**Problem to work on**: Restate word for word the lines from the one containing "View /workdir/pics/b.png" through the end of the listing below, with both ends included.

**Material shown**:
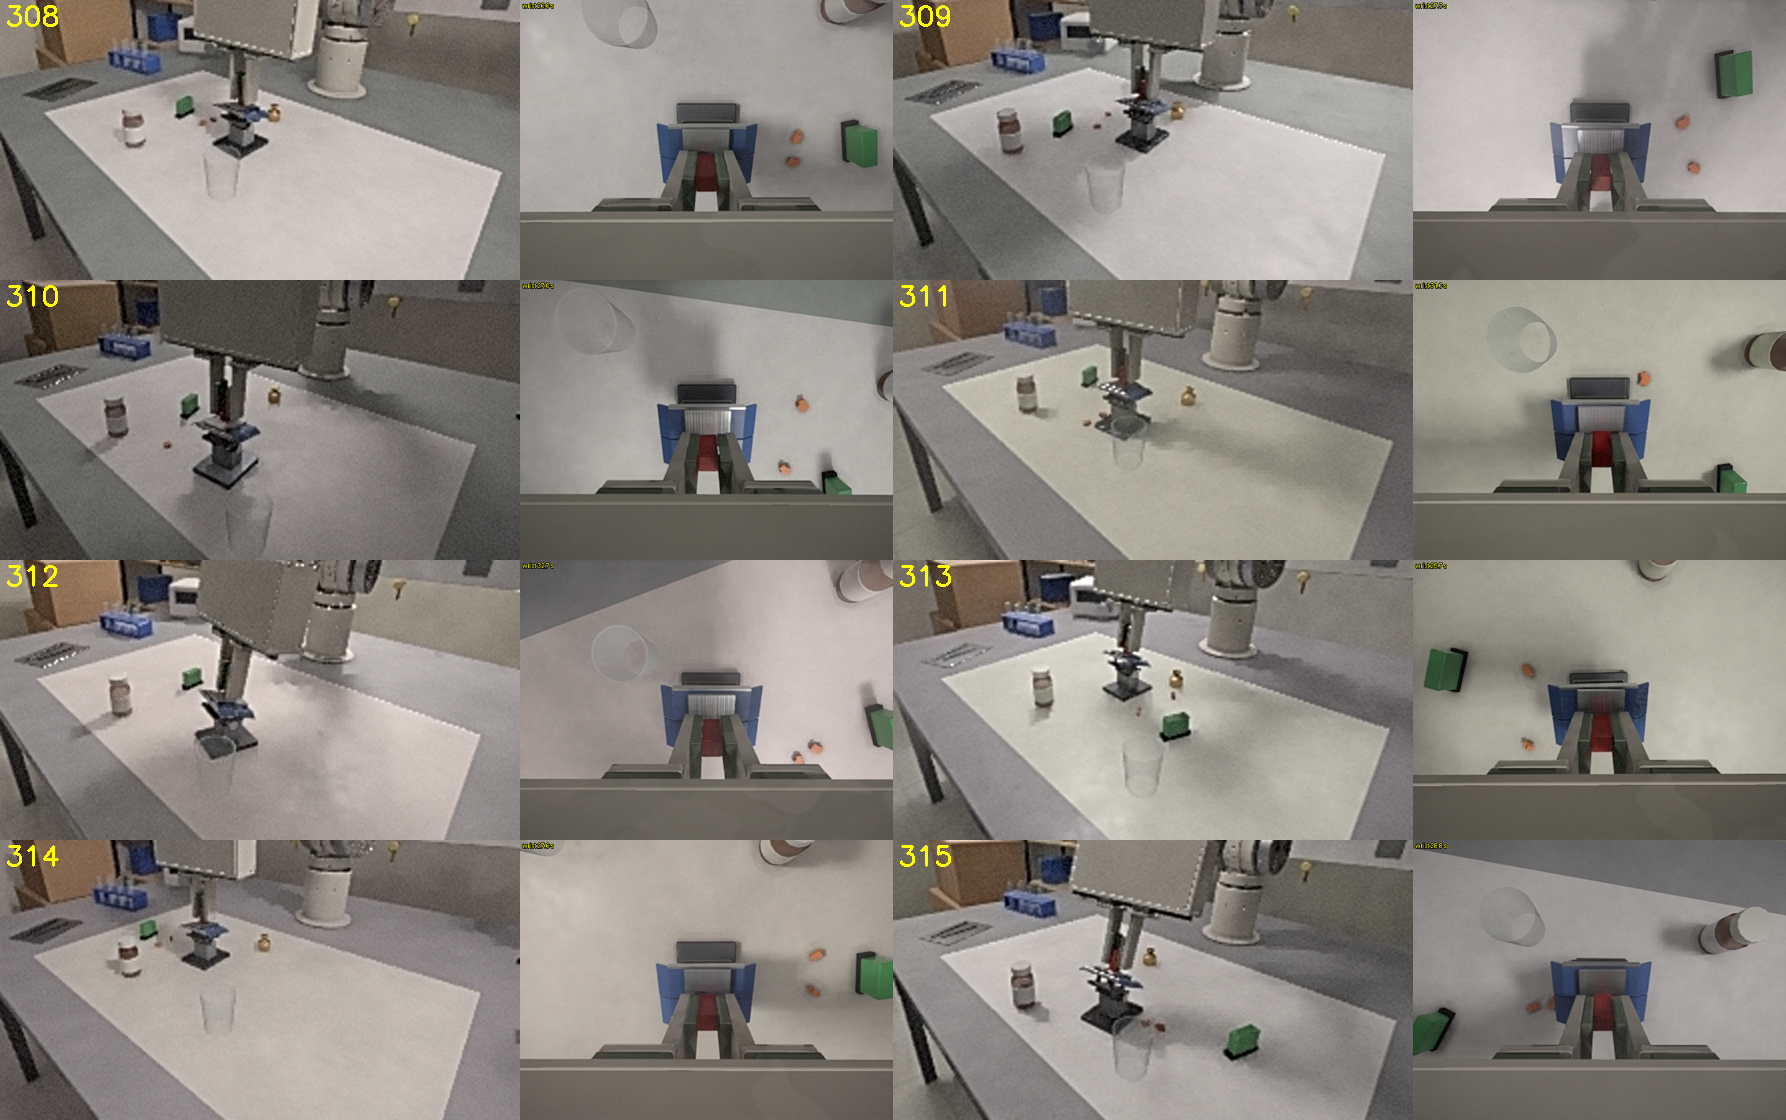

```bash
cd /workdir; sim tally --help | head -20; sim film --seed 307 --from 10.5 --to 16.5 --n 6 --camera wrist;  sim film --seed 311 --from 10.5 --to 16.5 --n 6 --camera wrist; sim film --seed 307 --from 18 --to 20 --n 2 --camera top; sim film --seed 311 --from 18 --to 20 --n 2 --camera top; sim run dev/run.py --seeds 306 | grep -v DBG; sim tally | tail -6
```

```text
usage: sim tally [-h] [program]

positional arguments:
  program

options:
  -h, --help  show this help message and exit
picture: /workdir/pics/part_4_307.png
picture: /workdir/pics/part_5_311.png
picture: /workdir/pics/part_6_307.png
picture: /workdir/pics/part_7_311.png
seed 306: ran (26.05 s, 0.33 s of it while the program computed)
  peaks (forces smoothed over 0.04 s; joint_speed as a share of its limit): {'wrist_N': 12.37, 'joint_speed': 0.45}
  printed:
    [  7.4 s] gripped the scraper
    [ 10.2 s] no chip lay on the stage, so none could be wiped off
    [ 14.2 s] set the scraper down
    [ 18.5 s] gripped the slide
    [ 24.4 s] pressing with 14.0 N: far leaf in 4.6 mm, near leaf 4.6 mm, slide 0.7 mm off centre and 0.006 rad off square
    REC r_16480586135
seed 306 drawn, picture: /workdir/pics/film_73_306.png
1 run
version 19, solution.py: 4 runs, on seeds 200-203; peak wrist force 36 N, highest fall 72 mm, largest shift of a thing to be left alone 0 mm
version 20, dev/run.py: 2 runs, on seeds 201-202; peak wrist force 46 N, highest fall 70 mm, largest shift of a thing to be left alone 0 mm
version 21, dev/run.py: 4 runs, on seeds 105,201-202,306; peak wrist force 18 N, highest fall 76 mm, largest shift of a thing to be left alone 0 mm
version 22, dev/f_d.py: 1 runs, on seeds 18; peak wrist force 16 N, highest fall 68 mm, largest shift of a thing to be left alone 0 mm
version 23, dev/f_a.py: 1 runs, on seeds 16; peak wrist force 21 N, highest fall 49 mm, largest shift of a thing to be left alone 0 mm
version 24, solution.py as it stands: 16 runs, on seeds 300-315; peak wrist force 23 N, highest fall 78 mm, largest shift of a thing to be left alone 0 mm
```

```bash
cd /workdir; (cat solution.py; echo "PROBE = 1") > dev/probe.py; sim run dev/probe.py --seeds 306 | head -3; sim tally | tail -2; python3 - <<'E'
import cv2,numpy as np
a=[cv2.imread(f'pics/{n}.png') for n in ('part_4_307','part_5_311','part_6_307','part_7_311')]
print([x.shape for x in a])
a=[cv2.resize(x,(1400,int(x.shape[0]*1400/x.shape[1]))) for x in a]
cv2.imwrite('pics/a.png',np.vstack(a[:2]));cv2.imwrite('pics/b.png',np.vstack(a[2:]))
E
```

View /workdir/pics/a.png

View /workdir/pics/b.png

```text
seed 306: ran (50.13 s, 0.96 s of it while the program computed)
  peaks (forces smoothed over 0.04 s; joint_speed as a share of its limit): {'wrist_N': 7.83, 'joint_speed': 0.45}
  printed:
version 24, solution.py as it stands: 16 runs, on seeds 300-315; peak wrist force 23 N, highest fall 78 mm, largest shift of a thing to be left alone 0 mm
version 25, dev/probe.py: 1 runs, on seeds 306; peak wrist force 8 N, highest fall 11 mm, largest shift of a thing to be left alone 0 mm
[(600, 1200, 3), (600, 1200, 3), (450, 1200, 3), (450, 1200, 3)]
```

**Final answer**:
View /workdir/pics/b.png

```text
seed 306: ran (50.13 s, 0.96 s of it while the program computed)
  peaks (forces smoothed over 0.04 s; joint_speed as a share of its limit): {'wrist_N': 7.83, 'joint_speed': 0.45}
  printed:
version 24, solution.py as it stands: 16 runs, on seeds 300-315; peak wrist force 23 N, highest fall 78 mm, largest shift of a thing to be left alone 0 mm
version 25, dev/probe.py: 1 runs, on seeds 306; peak wrist force 8 N, highest fall 11 mm, largest shift of a thing to be left alone 0 mm
[(600, 1200, 3), (600, 1200, 3), (450, 1200, 3), (450, 1200, 3)]
```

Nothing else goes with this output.